45. Under the rain

1.1K 280 255
                                    

Seolah belum selesai dengan minggu persiapan untuk ujian, Rainne kembali dibuat menderita dengan minggu ujian. Bahkan ia merasa jiwanya lenyap seketika sejak hari pertama dan beruntungnya ia masih bisa bertahan hingga hari terakhir. Benar-benar cobaan hidup yang tiada habisnya.

Rainne membereskan alat tulisnya dan segera meninggalkan tempat duduknya, wajah Rainne saat ini benar-benar seperti orang yang kehilangan daya hidup. Ia mendesah lelah melihat teman-teman ambisnya yang masih sibuk berdiskusi mengenai jawaban mereka padahal ujian sudah selesai dan ini hari terakhir. Tidak bisakah mereka sekedar mengerjakan lalu lupakan saja seperti dirinya? Sungguh, Rainne ingin segera malambaikan tangan tidak kuat pada kamera.

Keluar dari kelas, Rainne disambut oleh sosok Angkasa yang bersandar pada dinding kelas sambil bersidekap menatap datar padanya. Rainne tersenyum kecil, masih pusing dan tidak memiliki tenaga untuk melompat-lompat kegirangan saat melihat cowok itu.

"Aku enggak tahu nilai aku gimana," gumamnya pada Angkasa.

"Enggak apa-apa, kamu udah lakuin yang terbaik."

Angkasa berniat mengusap kepala Rainne, tapi gadis itu buru-buru menghindar. Membuat Angkasa bingung dengan tindakannya yang seperti itu.

"Kenapa?"

"Itu ... aku tiga hari enggak keramas karena takut materi yang aku pelajarin pada luntur. Jadi kamu jangan pegang rambut aku ya, takutnya bau apek," ujarnya jujur.

Alasan macam apa itu? Menggelikan, sebenernya Angkasa ingin tertawa tapi ia menahannya. Tersenyum kecil, Angkasa lalu menarik Rainne dan mengecup kepalanya singkat.

"Wangi kok," pujinya.

"Ih! Angkasa jangan gitu!"

Gadis itu panik sendiri dan mendorong Angkasa menjauh darinya, kaget juga dengan tindakan tiba-tiba cowok itu. Namun, Angkasa sepertinya tidak peduli dengan reaksi Rainne dan kembali meraih lengannya.

"Hari ini mau ngapain?" tanya Angkasa.

"Aku mau main ayunan. Di komplek perumahan kamu tamannya ada ayunan, 'kan?"

"Masih ada kayaknya."

"Asik! Ayo kita ke sana!"

Lagi, keinginan yang terlalu biasa saja. Tidak jadi masalah untuk mengajak Rainne bermain ayunan. Hanya saja Angkasa bingung mengapa Rainne mengininkan hal sepele seperti itu alih-alih meminta sesuatu yang lebih menyenangkan padanya.

"Itu aja?"

"Sambil makan eskrim!" serunya mendadak semangat.

Bukan hal sulit. Angkasa akan menuruti apapun permintaan Rainne hari ini karena gadis itu sudah bekerja keras untuk ujiannya. Sebelum pergi untuk bermain ayunan seperti yang gadis itu inginkan, Angkasa mampir ke minimarket dan membeli banyak eskrim untuk Rainne.
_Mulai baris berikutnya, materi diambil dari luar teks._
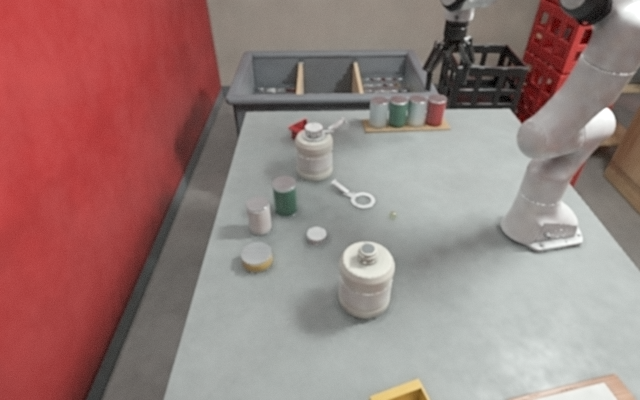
Gadis itu sampai terkaget-kaget melihat Angkasa masuk ke mobilnya sambil menyerahkan sekantong besar penuh eskrim.

"Angkasa kamu nyuruh aku mati overdosis karena eskrim?!" pekiknya sambil melihat kedalam kantong plastik berisi banyak sekali eskrim.

"Enggak pernah ada kasus kayak gitu," sahutnya kemudian. Angkasa melirik sekilas lalu kembali menjalankan mobilnya.

"Iya tapi kenapa kamu beliin sebanyak ini? Satu aja cukup astaga!"

"Aku enggak tahu kamu maunya eskrim apa, yaudah aku beli semua."

Rainne malah frustrasi sendiri mendengar jawaban enteng Angkasa. Masalahnya ia bingung akan diapakan eksrim sebanyak ini, ia tidak mungkin memakan semuanya juga, dan sayang jika dibuang.